Etiologic Agent Streptococcus pyogenes or group A streptococcus.
Incidence Approximately 9,000 cases of invasive disease (3.2/100,000 population) occurred in 2002; STSS and NF each accounted for approximately 6% of cases. Over 10 million noninvasive GAS infections (primarily throat and skin infections) occur annually.
Sequelae Death in 10%-13% of all invasive cases, 45% of STSS, 25% of NF cases. Organ system failure (STSS) and amputation (NF) also may result.
Transmission Person to person by contact with infectious secretions. Asymptomatic pharyngeal carriage occurs among all age groups but is most common among children.
Risk Groups Invasive disease: elderly, immunosuppressed, persons with chronic cardiac or respiratory disease, diabetes, skin lesions (i.e. children with varicella [chicken pox], intravenous drug users) African-Americans, American Indians. Noninvasive disease: children (especially elementary school age) at highest risk.
Surveillance National passive surveillance for invasive infection and STSS since 1995. Active, population-based surveillance is conducted in 10 states in the Emerging Infection Program (total population: 31.5 million).
Trends Worldwide, rates of invasive disease, STSS and NF increased from the mid-1980s to early 1990s.

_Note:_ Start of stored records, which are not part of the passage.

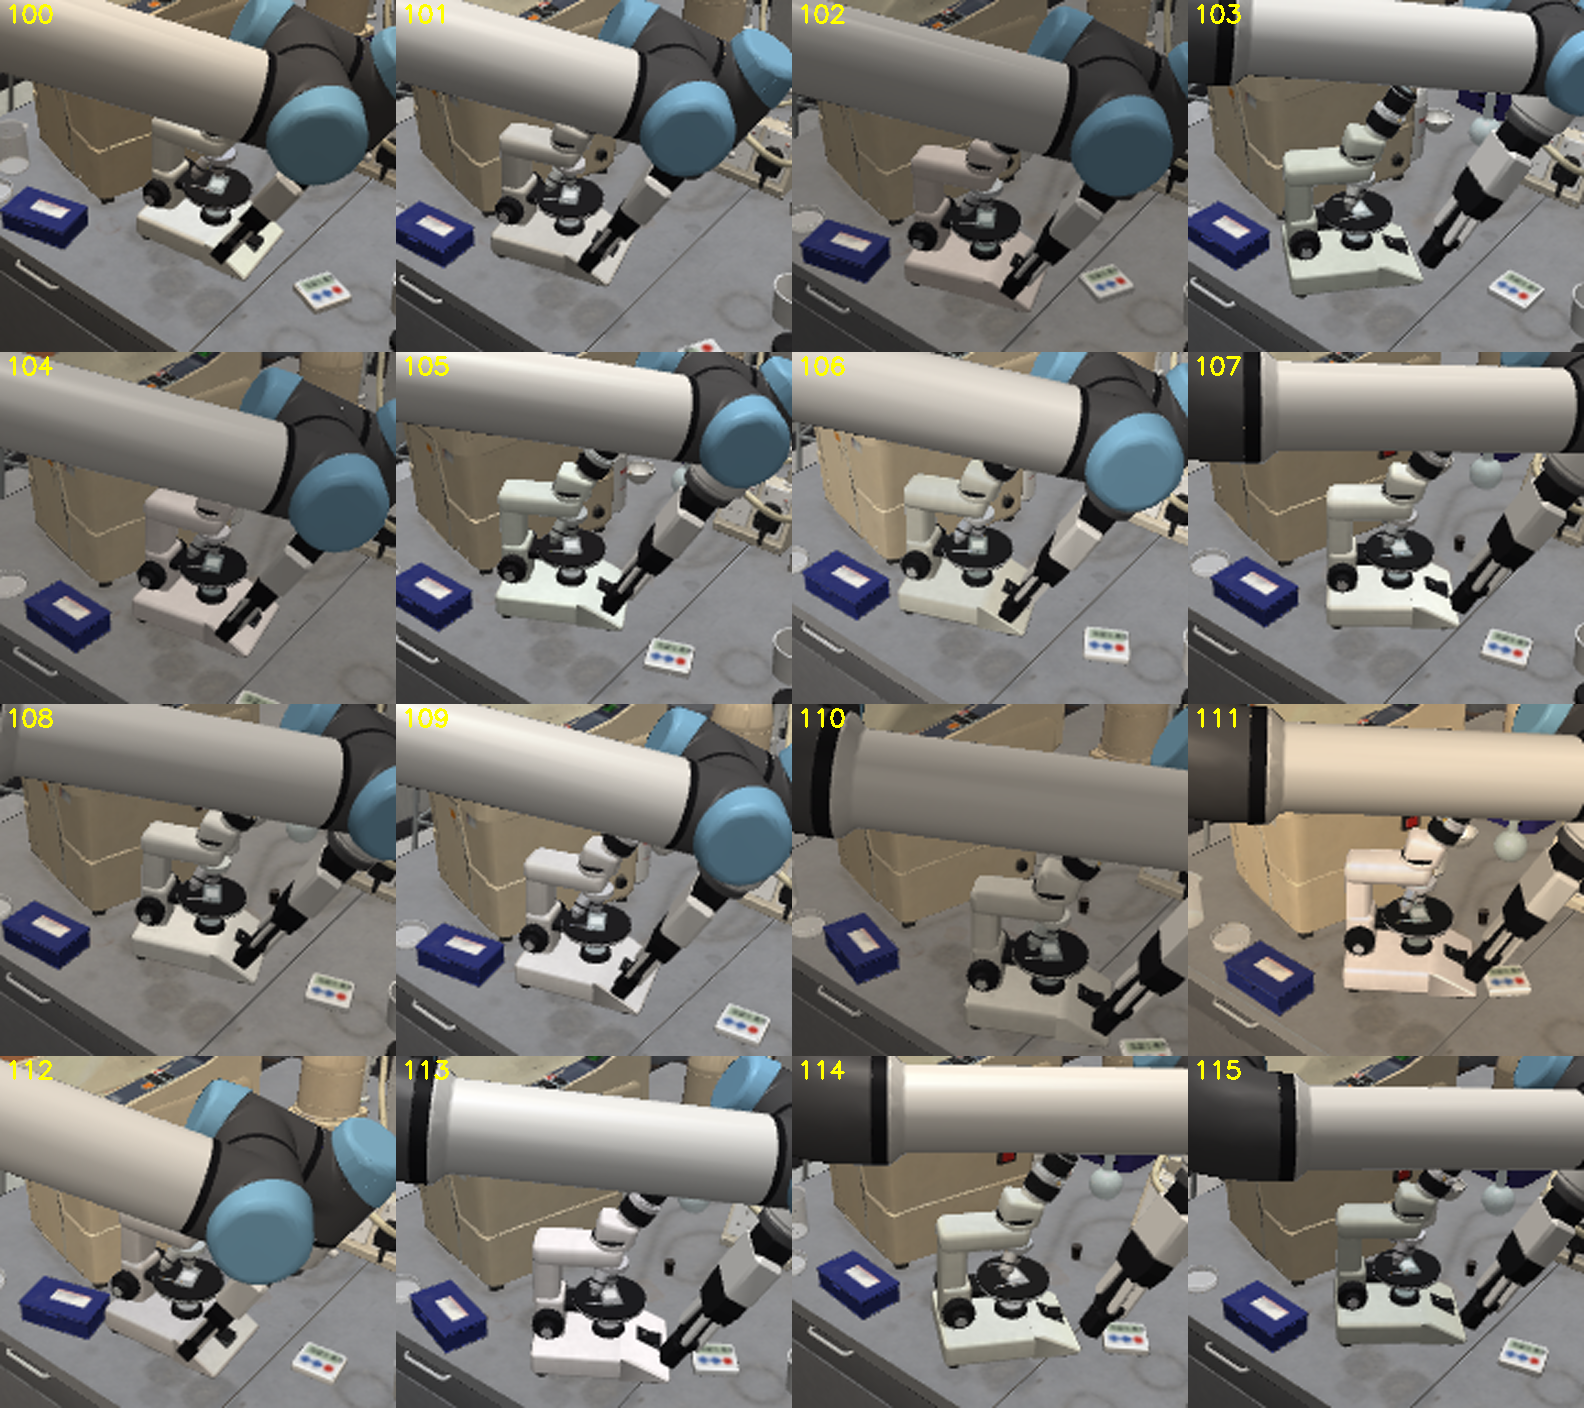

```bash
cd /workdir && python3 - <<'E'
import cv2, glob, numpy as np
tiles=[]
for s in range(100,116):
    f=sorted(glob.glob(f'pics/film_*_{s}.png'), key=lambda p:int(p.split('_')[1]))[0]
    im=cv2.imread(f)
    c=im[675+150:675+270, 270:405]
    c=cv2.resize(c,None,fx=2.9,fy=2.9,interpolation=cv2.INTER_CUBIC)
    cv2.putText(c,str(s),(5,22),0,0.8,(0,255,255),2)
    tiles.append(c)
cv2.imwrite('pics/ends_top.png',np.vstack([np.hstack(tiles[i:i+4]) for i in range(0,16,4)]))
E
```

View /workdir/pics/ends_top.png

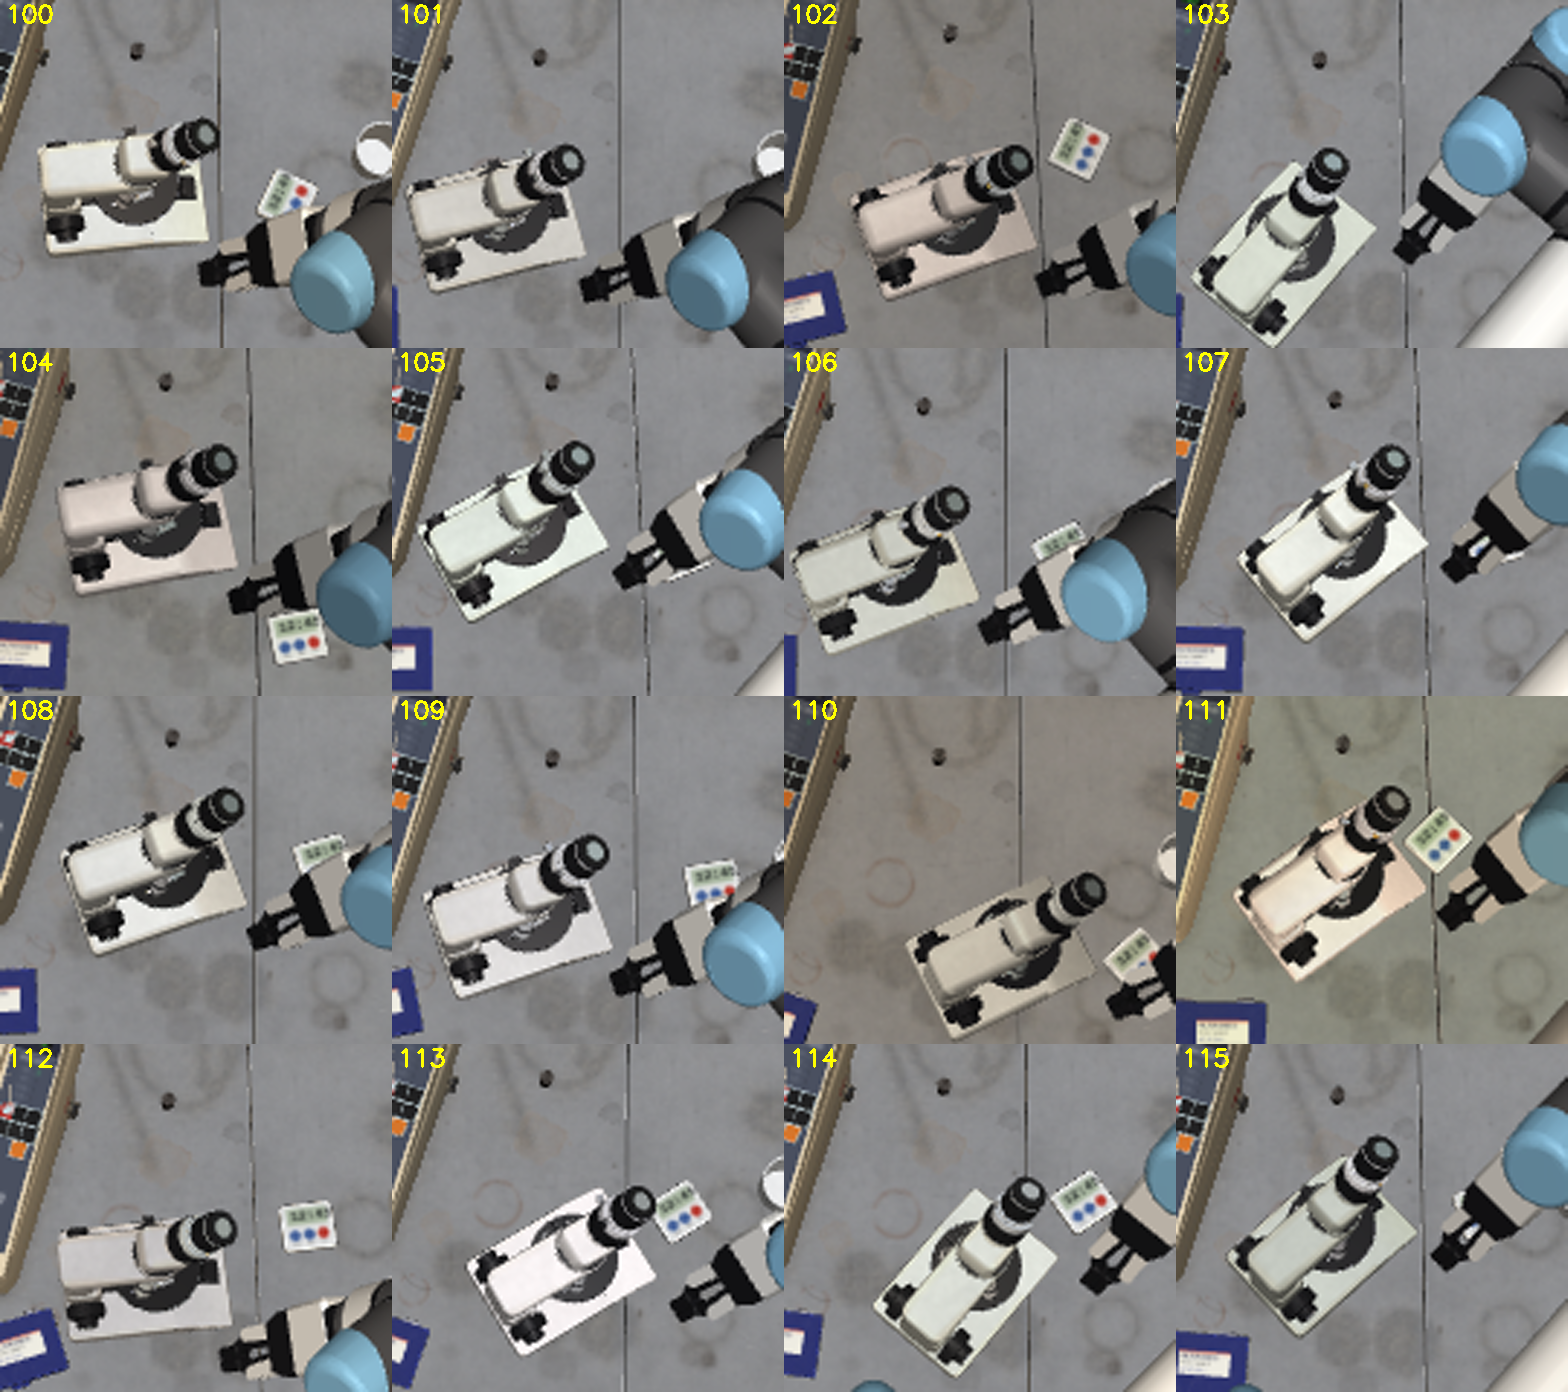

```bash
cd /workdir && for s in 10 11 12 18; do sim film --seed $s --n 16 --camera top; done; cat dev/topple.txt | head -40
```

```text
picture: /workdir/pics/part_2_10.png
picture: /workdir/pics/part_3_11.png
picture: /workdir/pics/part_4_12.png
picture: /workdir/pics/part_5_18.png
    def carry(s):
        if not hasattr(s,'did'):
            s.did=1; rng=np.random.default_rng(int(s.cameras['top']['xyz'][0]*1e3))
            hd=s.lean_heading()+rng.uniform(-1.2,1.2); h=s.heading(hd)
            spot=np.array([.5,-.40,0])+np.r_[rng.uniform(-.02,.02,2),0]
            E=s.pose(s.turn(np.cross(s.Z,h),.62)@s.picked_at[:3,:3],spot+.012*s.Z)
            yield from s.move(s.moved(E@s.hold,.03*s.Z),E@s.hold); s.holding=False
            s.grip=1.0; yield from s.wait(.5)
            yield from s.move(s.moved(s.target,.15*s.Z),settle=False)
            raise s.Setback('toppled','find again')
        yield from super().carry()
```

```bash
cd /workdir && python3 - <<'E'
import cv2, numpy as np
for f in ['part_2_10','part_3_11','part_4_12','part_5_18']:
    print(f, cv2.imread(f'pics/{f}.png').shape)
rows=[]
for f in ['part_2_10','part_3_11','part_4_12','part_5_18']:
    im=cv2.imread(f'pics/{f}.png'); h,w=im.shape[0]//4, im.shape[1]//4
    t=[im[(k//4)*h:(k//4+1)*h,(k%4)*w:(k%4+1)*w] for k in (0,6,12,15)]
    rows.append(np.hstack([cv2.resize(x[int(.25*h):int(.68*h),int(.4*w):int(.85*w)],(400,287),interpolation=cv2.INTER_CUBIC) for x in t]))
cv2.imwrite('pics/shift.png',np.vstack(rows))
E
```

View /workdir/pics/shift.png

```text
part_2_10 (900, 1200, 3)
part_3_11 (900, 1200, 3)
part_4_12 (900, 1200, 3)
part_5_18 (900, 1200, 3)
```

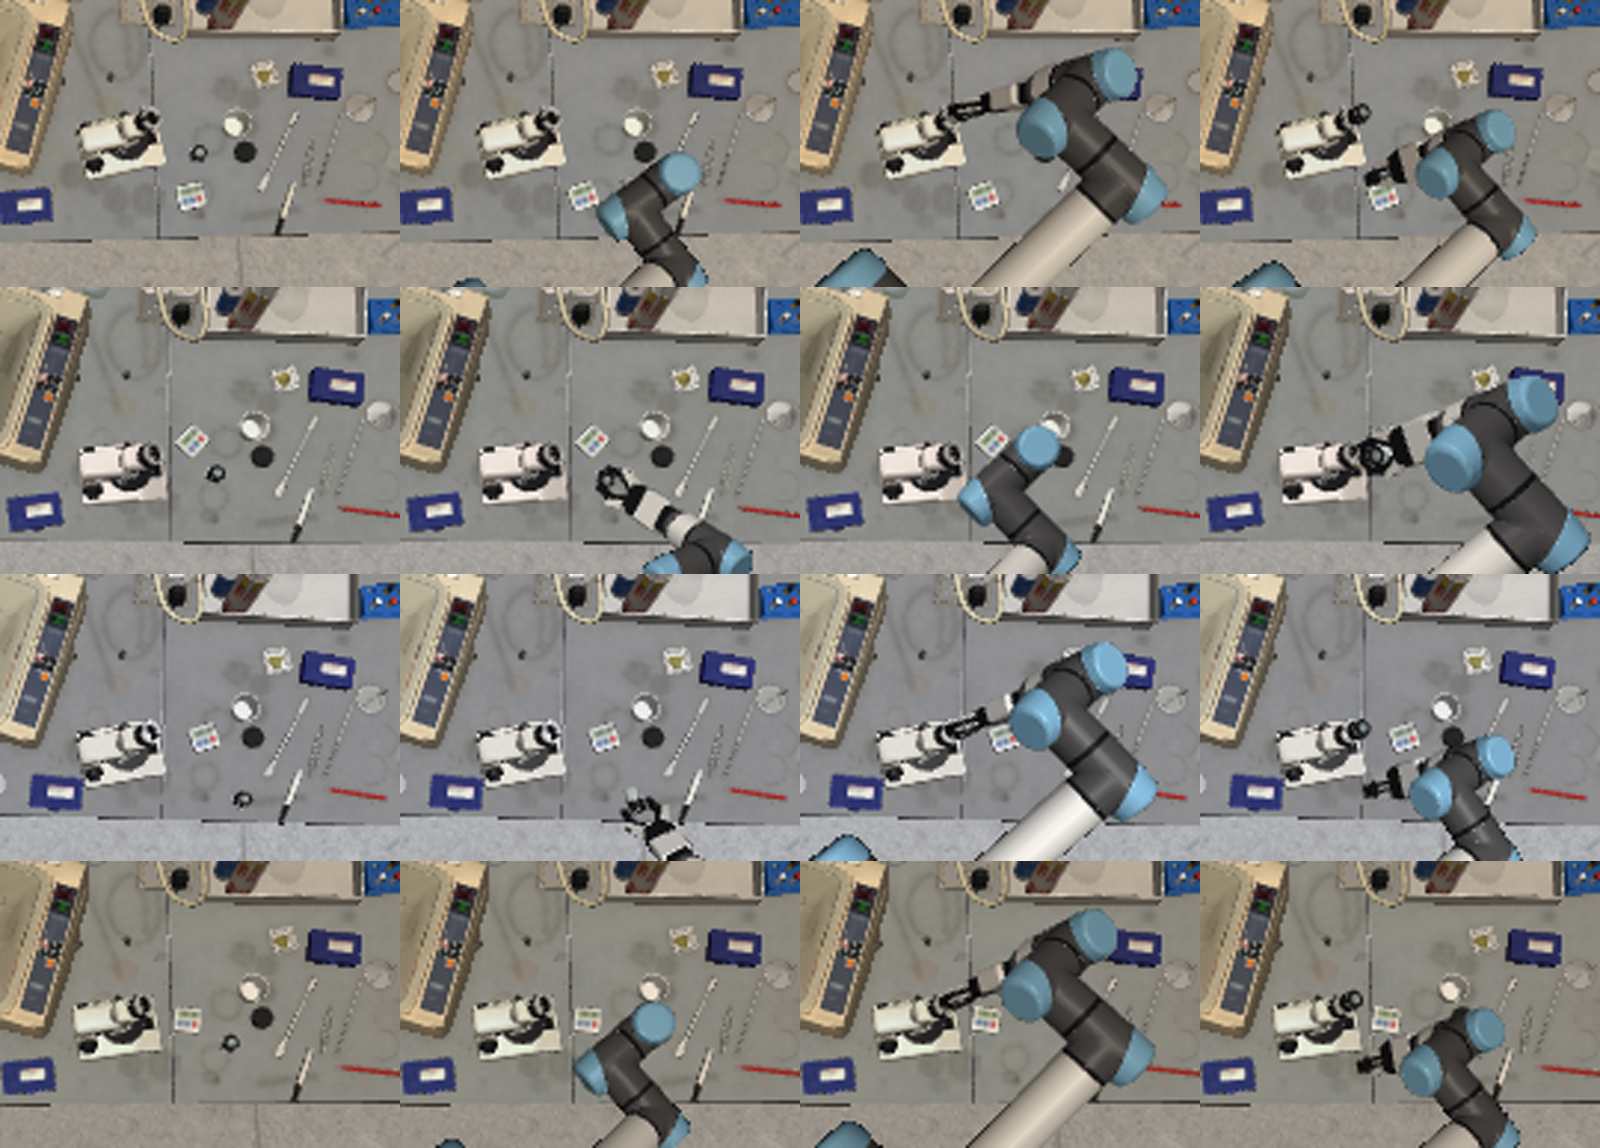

Rates of invasive disease have been stable over the last 5 years in the United States. Increases in the rate and severity of disease associated with increases in prevalence of M-1 and M-3 serotypes (emm types 1 and 3). Resistance to erythromycin has increased worldwide.
Challenges Improve recognition and diagnosis by clinicians; evaluate disease burden and organism characteristics to guide vaccine development; develop control strategies to prevent spread in families, institutions, and other high-risk settings, including the growing population of elderly in long-term care facilities.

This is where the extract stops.